Spanning the above-mentioned 165 pages, opening with over a dozen epigraphs at the beginning (not to mention plenty more that begin individual poems, or titles in the form of quotes), and filled with long lines of flowing verse that regularly stretch into three or more pages, restraint is not one of the first qualities with which we would adorn Selfish—at least, not in the way we usually would think of the word. The collection may be long, but there’s little if any parts that would be better cut. Yes, the poems may skew longer than average for a contemporary poetry collection, but they are remarkably compact for their length—there’s just that much packed into each poem, into each line and image and choice of diction.

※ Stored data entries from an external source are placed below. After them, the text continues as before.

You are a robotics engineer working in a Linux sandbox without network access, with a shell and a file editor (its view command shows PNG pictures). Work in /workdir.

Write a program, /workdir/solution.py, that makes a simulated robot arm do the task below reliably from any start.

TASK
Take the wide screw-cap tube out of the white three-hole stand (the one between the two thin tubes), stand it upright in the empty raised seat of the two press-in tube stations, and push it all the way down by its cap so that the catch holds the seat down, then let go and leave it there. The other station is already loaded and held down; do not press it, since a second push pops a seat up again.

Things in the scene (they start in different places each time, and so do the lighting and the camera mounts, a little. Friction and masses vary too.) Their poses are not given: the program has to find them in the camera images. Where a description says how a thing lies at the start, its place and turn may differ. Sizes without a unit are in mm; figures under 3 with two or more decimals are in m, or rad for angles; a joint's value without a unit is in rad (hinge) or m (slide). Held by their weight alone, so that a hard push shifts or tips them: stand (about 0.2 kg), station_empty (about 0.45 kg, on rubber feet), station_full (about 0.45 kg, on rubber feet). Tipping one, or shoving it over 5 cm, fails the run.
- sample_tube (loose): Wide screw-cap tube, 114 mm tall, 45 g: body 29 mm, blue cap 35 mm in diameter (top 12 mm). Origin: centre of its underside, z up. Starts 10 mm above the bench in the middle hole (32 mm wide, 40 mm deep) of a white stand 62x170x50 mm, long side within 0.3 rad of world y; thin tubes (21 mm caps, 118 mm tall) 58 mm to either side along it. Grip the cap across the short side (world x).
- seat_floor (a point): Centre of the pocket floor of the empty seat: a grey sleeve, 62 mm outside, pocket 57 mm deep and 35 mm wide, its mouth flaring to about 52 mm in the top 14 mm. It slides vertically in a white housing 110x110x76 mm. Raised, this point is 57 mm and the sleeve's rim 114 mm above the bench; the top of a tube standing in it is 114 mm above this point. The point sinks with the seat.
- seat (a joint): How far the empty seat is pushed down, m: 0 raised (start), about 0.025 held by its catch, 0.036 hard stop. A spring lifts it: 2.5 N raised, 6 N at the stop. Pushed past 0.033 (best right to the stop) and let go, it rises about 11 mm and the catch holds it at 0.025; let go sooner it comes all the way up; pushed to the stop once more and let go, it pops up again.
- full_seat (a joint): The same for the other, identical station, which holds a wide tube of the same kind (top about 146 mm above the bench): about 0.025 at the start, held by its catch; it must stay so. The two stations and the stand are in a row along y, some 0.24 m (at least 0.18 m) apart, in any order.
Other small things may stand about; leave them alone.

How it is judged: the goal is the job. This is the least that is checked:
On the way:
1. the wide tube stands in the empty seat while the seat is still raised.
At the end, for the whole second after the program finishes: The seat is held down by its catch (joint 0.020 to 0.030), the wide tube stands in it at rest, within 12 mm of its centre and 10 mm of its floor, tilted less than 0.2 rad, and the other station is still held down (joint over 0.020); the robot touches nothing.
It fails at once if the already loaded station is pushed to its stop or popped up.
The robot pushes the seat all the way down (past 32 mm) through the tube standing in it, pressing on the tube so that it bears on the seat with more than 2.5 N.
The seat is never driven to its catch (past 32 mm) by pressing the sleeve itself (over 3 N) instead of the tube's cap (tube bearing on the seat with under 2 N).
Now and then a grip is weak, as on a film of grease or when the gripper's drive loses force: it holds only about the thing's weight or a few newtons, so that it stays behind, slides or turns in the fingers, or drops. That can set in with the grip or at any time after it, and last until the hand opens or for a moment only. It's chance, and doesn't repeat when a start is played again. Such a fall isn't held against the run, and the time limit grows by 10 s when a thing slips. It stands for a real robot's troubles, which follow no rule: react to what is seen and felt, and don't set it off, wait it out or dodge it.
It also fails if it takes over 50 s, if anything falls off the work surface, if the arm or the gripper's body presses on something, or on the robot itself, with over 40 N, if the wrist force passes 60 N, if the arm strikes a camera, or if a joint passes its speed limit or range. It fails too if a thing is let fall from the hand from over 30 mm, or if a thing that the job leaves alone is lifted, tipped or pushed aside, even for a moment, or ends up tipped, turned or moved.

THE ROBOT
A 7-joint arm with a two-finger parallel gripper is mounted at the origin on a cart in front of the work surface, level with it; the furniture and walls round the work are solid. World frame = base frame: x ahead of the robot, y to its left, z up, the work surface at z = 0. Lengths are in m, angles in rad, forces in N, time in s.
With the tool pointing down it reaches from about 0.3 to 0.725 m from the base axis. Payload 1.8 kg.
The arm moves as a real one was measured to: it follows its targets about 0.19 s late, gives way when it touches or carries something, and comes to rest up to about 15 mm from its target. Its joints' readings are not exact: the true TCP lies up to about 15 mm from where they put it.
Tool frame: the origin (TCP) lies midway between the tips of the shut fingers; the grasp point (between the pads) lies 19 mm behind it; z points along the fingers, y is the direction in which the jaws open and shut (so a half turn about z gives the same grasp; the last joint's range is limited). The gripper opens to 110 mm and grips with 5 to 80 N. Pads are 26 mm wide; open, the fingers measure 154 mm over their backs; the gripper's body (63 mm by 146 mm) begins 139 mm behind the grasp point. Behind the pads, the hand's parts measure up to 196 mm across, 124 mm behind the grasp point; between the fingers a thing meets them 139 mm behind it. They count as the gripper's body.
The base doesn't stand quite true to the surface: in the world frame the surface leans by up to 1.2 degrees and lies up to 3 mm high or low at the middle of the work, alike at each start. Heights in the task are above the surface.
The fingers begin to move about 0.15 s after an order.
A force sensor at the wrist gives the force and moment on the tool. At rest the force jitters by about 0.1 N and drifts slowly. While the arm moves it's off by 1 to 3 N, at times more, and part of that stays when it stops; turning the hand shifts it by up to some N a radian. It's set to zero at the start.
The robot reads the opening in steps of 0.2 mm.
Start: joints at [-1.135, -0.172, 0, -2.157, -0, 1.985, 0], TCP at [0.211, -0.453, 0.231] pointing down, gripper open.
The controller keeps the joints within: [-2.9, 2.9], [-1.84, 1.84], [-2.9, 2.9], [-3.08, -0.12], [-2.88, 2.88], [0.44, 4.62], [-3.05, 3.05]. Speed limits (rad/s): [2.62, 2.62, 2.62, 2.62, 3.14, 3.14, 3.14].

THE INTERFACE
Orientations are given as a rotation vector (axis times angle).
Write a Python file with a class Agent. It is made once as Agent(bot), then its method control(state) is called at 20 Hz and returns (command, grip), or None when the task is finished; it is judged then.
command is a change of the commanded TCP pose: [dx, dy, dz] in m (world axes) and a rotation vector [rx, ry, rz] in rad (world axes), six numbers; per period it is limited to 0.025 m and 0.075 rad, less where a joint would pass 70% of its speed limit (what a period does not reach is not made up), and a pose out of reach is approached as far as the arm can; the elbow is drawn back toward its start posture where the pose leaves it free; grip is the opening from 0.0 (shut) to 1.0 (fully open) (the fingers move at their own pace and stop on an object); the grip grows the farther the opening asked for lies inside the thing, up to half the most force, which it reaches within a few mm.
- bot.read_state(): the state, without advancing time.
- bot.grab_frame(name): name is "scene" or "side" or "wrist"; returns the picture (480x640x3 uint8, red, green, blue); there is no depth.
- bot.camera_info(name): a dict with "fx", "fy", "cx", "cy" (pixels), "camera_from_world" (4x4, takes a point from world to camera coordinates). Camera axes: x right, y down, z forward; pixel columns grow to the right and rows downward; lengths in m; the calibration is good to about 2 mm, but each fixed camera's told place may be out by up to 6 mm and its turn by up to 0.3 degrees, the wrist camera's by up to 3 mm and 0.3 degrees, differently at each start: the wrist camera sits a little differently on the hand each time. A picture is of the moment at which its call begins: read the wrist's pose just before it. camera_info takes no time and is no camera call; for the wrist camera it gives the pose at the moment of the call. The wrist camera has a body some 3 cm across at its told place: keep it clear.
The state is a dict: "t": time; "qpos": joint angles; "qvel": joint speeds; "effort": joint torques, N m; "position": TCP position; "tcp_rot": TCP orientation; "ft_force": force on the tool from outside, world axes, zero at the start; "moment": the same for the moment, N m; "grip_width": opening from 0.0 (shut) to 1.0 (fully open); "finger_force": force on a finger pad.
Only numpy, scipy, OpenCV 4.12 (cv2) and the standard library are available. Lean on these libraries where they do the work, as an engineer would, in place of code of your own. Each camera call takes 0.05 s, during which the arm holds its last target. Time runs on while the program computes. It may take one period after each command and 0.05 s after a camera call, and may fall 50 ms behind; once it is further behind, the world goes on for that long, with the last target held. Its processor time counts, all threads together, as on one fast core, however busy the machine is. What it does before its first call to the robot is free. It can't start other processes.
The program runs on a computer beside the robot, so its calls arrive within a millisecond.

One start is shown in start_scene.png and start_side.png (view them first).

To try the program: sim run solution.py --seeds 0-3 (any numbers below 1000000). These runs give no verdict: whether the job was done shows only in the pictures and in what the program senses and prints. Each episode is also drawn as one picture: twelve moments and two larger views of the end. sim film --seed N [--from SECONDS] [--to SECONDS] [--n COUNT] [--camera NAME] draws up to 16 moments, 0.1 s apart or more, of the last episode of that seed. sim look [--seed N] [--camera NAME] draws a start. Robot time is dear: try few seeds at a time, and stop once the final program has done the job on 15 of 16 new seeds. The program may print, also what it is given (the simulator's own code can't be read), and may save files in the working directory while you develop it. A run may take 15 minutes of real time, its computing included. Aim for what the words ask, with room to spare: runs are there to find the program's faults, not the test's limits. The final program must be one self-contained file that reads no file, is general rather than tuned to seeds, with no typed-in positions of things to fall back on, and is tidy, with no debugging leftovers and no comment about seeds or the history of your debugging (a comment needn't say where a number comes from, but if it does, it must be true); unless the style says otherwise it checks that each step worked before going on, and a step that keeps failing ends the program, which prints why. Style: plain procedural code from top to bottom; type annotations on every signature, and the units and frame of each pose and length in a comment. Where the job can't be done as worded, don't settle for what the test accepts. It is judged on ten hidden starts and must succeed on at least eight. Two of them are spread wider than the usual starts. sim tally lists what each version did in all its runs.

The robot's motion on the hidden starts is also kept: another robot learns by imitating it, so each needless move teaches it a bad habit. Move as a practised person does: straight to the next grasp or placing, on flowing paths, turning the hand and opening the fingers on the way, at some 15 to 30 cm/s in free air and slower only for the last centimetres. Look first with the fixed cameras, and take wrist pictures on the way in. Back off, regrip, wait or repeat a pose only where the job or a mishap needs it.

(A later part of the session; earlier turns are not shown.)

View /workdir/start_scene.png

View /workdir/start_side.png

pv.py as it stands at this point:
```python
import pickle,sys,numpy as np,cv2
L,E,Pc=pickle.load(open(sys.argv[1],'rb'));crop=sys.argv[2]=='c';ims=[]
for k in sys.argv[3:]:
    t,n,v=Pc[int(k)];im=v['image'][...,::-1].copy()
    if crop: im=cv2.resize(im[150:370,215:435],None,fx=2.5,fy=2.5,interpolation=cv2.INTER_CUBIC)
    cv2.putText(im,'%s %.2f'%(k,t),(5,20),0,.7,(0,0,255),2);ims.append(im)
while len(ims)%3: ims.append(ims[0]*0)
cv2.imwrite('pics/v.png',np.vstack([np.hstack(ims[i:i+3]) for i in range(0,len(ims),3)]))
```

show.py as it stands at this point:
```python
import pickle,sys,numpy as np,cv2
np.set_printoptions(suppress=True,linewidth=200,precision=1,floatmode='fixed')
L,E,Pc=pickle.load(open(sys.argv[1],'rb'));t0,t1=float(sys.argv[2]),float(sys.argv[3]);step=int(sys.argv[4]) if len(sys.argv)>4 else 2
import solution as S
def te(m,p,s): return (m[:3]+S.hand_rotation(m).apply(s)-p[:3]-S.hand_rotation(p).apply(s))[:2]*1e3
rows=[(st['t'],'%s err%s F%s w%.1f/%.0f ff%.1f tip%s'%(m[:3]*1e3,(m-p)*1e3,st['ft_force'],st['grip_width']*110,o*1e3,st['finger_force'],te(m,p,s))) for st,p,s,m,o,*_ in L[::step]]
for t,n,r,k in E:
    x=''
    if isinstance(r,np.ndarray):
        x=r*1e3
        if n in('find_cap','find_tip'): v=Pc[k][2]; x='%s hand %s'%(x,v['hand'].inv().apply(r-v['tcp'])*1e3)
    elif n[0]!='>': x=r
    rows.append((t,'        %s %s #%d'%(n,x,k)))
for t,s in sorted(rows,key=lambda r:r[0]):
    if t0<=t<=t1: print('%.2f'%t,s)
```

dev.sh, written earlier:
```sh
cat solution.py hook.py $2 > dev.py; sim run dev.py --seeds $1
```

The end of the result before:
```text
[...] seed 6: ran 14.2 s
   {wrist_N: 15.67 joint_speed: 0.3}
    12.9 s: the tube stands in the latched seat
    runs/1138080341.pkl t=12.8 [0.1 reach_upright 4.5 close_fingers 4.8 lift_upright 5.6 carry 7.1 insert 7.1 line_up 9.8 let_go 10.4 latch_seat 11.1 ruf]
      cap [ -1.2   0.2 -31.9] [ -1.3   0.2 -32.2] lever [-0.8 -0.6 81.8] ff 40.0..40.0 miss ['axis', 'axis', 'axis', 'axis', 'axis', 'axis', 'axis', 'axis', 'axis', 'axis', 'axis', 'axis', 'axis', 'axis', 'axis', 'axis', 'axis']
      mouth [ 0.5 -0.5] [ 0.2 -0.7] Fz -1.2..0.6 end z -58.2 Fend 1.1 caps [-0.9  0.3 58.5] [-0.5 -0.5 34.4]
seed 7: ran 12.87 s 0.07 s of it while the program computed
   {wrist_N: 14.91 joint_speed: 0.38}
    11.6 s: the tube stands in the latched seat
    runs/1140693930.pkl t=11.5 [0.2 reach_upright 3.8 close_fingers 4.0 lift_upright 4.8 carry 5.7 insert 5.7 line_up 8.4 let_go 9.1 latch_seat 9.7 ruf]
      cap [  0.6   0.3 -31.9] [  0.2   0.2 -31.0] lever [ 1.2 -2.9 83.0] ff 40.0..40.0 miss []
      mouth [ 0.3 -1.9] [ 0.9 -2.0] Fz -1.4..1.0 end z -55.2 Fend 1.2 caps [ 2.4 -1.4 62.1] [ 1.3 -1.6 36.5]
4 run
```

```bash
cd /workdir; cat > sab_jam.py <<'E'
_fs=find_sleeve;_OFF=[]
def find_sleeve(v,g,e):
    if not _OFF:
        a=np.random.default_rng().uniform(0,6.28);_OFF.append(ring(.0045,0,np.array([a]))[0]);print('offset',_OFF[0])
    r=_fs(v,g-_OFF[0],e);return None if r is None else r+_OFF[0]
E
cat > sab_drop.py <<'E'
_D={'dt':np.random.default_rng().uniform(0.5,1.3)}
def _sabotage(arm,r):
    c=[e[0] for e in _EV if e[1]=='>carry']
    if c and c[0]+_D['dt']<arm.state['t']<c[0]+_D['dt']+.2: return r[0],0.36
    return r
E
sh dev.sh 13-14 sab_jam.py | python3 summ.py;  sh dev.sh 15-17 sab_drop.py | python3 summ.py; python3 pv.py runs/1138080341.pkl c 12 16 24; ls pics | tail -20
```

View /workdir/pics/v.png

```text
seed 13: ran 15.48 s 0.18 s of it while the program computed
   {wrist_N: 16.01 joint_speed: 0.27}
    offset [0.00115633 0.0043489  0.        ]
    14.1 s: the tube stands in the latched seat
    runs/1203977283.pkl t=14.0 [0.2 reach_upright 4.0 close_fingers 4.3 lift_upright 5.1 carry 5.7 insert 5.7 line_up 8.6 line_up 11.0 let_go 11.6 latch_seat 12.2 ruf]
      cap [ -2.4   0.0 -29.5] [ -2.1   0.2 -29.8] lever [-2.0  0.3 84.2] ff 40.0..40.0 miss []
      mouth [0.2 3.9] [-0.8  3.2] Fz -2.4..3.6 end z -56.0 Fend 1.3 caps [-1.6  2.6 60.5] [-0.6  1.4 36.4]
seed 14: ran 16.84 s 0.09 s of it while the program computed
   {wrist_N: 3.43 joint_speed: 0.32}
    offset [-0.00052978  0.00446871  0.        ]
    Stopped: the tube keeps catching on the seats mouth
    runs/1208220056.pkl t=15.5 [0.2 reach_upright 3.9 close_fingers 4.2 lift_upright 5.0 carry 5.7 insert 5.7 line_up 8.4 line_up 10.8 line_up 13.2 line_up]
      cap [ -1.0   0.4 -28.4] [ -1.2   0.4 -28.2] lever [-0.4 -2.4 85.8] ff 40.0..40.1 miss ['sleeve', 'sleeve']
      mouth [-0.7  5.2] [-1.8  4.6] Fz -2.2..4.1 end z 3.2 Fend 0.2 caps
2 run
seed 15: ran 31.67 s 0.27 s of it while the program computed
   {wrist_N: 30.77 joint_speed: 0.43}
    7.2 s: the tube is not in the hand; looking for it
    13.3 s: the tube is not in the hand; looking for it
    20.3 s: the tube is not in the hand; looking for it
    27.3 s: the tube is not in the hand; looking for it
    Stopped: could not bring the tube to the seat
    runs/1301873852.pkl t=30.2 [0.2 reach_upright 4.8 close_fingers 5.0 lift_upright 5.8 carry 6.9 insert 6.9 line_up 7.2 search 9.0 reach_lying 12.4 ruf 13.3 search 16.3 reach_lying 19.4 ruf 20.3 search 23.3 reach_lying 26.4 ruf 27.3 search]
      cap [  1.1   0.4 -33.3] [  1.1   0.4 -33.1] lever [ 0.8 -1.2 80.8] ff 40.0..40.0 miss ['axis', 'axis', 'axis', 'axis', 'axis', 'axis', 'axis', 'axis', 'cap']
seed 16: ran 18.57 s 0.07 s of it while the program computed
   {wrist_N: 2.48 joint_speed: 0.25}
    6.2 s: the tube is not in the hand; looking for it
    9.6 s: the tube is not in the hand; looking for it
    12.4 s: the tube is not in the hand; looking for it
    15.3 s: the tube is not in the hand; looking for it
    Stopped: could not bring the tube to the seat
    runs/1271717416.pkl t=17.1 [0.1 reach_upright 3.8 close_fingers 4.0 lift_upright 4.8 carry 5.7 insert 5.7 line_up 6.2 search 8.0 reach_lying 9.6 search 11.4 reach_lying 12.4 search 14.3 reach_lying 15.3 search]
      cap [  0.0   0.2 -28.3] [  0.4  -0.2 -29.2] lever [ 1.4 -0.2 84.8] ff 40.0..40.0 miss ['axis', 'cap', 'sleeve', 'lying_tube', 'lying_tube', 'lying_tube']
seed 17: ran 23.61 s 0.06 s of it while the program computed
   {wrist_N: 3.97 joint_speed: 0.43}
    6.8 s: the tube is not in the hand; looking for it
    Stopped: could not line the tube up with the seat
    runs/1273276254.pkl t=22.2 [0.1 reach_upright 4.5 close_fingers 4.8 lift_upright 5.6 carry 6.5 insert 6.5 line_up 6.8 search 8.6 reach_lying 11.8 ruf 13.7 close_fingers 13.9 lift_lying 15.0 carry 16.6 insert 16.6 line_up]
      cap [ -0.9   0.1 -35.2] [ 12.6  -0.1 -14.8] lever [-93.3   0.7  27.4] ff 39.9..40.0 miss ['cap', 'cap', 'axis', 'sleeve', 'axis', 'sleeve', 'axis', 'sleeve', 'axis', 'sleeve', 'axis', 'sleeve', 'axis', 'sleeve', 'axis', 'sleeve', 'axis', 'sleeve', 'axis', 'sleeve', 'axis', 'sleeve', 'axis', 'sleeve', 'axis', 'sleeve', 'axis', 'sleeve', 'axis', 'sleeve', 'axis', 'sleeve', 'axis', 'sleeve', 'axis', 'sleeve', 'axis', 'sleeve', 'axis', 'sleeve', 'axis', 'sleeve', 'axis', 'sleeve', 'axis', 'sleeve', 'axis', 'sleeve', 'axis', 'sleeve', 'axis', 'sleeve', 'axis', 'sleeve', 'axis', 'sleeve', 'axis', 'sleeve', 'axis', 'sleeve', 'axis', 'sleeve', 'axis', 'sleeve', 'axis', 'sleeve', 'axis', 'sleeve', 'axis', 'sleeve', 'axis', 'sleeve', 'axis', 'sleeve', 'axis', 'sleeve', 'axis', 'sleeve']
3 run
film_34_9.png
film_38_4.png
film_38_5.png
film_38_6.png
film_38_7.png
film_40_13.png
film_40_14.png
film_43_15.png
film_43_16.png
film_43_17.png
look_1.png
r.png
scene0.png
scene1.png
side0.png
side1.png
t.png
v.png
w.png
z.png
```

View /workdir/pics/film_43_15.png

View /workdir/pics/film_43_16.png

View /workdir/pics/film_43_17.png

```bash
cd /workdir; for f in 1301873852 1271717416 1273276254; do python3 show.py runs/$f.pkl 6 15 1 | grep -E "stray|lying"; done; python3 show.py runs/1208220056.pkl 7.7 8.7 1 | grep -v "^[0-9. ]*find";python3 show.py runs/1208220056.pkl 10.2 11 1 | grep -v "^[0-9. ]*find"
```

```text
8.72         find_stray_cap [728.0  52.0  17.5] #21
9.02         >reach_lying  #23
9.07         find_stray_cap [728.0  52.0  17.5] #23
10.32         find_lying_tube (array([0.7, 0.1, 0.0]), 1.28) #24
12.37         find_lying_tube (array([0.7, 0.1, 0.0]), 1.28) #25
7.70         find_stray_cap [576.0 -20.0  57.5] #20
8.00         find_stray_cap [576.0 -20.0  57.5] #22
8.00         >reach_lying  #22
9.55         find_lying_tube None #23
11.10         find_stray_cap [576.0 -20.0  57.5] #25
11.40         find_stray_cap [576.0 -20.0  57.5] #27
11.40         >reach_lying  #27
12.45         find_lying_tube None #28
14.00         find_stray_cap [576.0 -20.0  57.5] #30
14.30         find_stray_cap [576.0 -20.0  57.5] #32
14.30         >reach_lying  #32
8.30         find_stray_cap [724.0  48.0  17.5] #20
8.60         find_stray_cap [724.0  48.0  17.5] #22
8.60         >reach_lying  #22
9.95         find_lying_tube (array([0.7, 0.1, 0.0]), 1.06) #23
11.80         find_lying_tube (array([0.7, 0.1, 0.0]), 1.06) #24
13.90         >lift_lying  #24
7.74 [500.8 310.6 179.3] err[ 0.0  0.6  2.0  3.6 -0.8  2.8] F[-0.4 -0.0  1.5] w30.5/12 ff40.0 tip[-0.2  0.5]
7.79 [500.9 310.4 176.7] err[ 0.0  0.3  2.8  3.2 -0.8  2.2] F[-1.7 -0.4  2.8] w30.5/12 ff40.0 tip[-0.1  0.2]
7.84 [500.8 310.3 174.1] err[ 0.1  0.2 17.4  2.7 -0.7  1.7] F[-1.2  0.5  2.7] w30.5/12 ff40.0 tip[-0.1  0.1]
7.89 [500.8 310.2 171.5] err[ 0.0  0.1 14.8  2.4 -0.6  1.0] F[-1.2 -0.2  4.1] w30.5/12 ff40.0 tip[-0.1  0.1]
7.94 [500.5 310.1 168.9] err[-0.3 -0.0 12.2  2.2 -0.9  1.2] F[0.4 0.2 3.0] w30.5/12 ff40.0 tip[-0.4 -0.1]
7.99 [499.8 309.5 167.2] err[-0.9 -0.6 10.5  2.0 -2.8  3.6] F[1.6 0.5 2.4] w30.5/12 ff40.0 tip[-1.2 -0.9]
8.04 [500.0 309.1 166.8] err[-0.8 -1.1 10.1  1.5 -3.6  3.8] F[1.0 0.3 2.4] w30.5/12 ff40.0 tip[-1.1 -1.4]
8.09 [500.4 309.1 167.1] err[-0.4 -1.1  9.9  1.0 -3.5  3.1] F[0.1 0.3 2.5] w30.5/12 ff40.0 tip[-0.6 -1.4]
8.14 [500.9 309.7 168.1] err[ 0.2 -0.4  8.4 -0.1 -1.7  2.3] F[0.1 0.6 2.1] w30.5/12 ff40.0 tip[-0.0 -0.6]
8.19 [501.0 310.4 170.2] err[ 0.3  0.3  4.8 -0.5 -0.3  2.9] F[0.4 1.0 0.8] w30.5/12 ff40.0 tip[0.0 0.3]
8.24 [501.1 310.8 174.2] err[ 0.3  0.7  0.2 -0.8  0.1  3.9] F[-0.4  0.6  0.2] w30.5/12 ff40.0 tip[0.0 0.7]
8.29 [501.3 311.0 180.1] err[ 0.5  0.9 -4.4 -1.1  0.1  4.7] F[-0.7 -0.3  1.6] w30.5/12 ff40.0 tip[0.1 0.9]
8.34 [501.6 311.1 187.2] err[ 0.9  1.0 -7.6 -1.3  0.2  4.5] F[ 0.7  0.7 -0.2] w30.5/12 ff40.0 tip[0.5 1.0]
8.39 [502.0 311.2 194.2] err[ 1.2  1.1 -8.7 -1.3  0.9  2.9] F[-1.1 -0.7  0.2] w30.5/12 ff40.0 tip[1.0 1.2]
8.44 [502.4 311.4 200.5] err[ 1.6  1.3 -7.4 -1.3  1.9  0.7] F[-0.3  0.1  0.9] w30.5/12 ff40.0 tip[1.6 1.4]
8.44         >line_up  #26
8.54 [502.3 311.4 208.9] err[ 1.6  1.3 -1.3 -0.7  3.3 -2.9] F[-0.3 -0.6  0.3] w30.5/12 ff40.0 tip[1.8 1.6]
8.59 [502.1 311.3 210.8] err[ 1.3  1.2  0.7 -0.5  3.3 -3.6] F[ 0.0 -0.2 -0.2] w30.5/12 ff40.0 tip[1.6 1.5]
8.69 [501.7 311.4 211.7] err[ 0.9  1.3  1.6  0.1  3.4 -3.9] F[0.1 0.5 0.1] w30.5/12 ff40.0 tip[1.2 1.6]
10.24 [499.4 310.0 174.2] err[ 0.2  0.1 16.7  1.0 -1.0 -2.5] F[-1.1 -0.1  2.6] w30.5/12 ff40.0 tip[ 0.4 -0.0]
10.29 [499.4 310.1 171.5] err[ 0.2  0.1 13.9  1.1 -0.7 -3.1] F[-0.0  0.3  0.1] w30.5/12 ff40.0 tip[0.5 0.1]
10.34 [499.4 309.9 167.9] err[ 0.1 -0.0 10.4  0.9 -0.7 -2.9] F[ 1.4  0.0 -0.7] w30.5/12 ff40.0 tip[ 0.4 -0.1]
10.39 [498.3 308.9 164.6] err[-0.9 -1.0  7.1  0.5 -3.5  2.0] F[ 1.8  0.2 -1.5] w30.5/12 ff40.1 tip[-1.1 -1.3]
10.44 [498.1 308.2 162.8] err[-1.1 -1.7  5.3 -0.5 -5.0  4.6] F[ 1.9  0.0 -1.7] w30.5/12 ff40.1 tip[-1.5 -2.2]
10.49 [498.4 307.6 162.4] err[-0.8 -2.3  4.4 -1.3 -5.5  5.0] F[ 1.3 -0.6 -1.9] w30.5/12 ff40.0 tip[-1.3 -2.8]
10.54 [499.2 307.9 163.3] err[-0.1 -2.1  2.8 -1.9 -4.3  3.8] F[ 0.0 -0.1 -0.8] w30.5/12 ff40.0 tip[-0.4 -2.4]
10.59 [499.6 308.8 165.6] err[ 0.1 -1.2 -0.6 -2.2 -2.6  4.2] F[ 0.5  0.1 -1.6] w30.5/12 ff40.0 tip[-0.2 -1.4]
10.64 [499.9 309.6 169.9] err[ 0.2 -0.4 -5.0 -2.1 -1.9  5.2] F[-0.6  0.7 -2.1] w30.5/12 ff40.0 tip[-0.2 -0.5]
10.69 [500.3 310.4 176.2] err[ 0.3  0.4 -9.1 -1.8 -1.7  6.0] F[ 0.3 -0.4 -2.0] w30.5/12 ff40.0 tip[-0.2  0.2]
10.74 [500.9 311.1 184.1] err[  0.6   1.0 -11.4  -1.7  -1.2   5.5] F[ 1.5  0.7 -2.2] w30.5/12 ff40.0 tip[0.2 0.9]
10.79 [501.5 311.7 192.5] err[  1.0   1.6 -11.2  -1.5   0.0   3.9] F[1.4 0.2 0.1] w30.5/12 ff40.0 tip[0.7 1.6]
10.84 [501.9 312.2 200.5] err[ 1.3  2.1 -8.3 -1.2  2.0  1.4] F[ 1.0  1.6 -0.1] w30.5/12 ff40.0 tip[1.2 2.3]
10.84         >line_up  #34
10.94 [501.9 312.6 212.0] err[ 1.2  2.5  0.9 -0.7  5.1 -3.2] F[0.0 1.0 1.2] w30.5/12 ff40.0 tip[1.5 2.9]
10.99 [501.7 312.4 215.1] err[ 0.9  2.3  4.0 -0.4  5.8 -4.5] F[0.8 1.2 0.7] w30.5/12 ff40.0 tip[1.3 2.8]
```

Even when the poem is exceptionally short, it echoes: the poem “Noon,” in its entirety, reads: “The shadow completely / reenters its barn.” Talk about a six-word story, an impeccable image. In both the long poems and the shorter ones, in the moments of unabashed emotion as well as those of wry humor, Goldbarth seems to be acknowledging, and granting, the reader that urge to indulge, to not have to compromise or choose certain things at the expense of others. Impressively, many of the poems touch upon a number of themes and use multiple tactics or styles described throughout this review. They pull from Goldbarth’s entire bag of tricks and quiver of concerns, without restraint. Says the speaker of the poem “Try the Selfish": “Like I care [. . .] I wrote this for me.” I can practically hear him say further: It’s okay to have your cake and eat it too. Who would get a cake and then not eat it? Go ahead, be selfish. |
Selfish. By Albert Goldbarth. Graywolf Press, 2015.